Early life conditions may have long-lasting effects on life history. In color polymorphic species, morph-specific sensitivity to environmental conditions may lead to differential fitness. In tawny owl (Strix aluco) pheomelanin-based color polymorphism is expected to be maintained because the brown morph has higher adult fitness in warmer environments, while selection favors the grey morph under colder conditions. Here we investigate body mass at fledging and its consequences until adulthood in a population at the species’ cold range margin. Using 40 years of data (1979-2017), we show that brown pairs, which mainly produce brown offspring consistent with a one-locus-two-alleles inheritance model, consistently raised heavier offspring than mixed pairs (grey-brown) and grey pairs. Offspring mass declined seasonally, except among offspring raised by brown pairs. Brown offspring could be heavier due to morph-specific parental care and/or offspring growth.

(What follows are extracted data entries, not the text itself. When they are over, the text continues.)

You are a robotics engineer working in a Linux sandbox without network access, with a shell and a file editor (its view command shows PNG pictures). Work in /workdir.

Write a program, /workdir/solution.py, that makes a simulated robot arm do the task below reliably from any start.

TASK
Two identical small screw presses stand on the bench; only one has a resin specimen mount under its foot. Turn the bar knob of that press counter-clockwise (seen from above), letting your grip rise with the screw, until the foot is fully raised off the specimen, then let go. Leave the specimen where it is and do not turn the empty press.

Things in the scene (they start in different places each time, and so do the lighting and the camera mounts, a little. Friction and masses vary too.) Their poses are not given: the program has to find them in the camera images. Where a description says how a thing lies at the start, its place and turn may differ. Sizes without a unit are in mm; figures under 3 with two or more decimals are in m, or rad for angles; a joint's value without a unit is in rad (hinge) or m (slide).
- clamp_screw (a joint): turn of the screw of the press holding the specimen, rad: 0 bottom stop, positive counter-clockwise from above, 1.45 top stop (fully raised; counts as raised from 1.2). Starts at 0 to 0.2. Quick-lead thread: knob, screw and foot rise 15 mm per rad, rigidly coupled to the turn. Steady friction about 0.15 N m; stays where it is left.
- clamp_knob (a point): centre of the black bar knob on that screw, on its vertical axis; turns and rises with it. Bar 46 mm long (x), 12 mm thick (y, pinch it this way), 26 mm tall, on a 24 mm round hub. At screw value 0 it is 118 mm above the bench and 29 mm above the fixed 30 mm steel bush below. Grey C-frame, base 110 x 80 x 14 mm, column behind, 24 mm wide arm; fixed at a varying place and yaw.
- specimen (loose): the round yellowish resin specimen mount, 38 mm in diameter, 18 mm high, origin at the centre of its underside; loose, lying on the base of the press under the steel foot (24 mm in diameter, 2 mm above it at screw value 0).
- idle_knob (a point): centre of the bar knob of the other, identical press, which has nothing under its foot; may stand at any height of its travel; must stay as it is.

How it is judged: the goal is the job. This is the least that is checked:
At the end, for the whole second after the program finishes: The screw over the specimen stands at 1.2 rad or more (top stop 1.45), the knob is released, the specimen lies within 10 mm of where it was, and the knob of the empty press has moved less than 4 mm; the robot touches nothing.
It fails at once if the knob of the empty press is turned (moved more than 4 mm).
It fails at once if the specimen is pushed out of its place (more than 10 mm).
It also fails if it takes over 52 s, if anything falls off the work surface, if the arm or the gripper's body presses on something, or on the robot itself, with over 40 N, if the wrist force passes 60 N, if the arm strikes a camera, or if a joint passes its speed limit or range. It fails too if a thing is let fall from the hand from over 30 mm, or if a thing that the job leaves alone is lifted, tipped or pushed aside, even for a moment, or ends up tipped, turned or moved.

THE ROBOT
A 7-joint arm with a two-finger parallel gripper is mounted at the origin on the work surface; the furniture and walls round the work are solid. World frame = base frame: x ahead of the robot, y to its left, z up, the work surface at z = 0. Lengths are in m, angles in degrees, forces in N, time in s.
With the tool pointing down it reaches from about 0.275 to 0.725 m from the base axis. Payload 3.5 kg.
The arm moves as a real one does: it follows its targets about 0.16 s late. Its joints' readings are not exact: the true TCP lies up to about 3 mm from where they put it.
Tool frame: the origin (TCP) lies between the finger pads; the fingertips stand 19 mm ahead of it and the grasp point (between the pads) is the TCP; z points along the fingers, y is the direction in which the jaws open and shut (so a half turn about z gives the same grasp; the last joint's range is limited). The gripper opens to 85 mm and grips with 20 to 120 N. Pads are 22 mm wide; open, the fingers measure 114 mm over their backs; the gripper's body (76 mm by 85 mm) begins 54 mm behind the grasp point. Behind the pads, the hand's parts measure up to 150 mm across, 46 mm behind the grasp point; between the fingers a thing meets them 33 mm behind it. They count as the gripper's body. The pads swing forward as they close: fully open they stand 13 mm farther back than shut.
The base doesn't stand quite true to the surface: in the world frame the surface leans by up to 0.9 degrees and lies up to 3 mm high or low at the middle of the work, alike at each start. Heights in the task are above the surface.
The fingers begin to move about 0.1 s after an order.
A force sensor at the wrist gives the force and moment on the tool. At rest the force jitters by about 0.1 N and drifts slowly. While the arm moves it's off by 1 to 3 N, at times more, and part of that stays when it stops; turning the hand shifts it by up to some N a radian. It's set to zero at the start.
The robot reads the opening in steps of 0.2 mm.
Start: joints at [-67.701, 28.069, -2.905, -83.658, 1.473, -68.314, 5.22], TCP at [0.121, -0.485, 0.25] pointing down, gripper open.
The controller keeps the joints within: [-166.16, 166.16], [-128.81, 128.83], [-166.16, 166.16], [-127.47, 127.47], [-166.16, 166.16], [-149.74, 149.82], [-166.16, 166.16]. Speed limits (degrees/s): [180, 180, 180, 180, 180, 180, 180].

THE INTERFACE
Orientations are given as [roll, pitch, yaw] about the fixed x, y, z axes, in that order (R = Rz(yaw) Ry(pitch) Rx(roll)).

Furthermore, mass at
fledging is associated with fitness: the probability of local recruitment into the breeding population increased with higher mass at fledging, especially in mild winters and favorable food conditions, although recruitment is not morph-specific. Fledgling mass thus provides a fitness benefit in terms of recruitment probability that is modulated by environmental factors, which appear to level off any direct morph-specific recruitment benefits.
This is a long-term dataset on tawny owl offspring condition and recruitment according to color morph and winter temperature. See accepted publication in Am Nat for details on the methods.
A read-me file is uploaded explaining the variables in the two datasets. Further data on the methodology can be found in the accepted manuscript in Am Nat.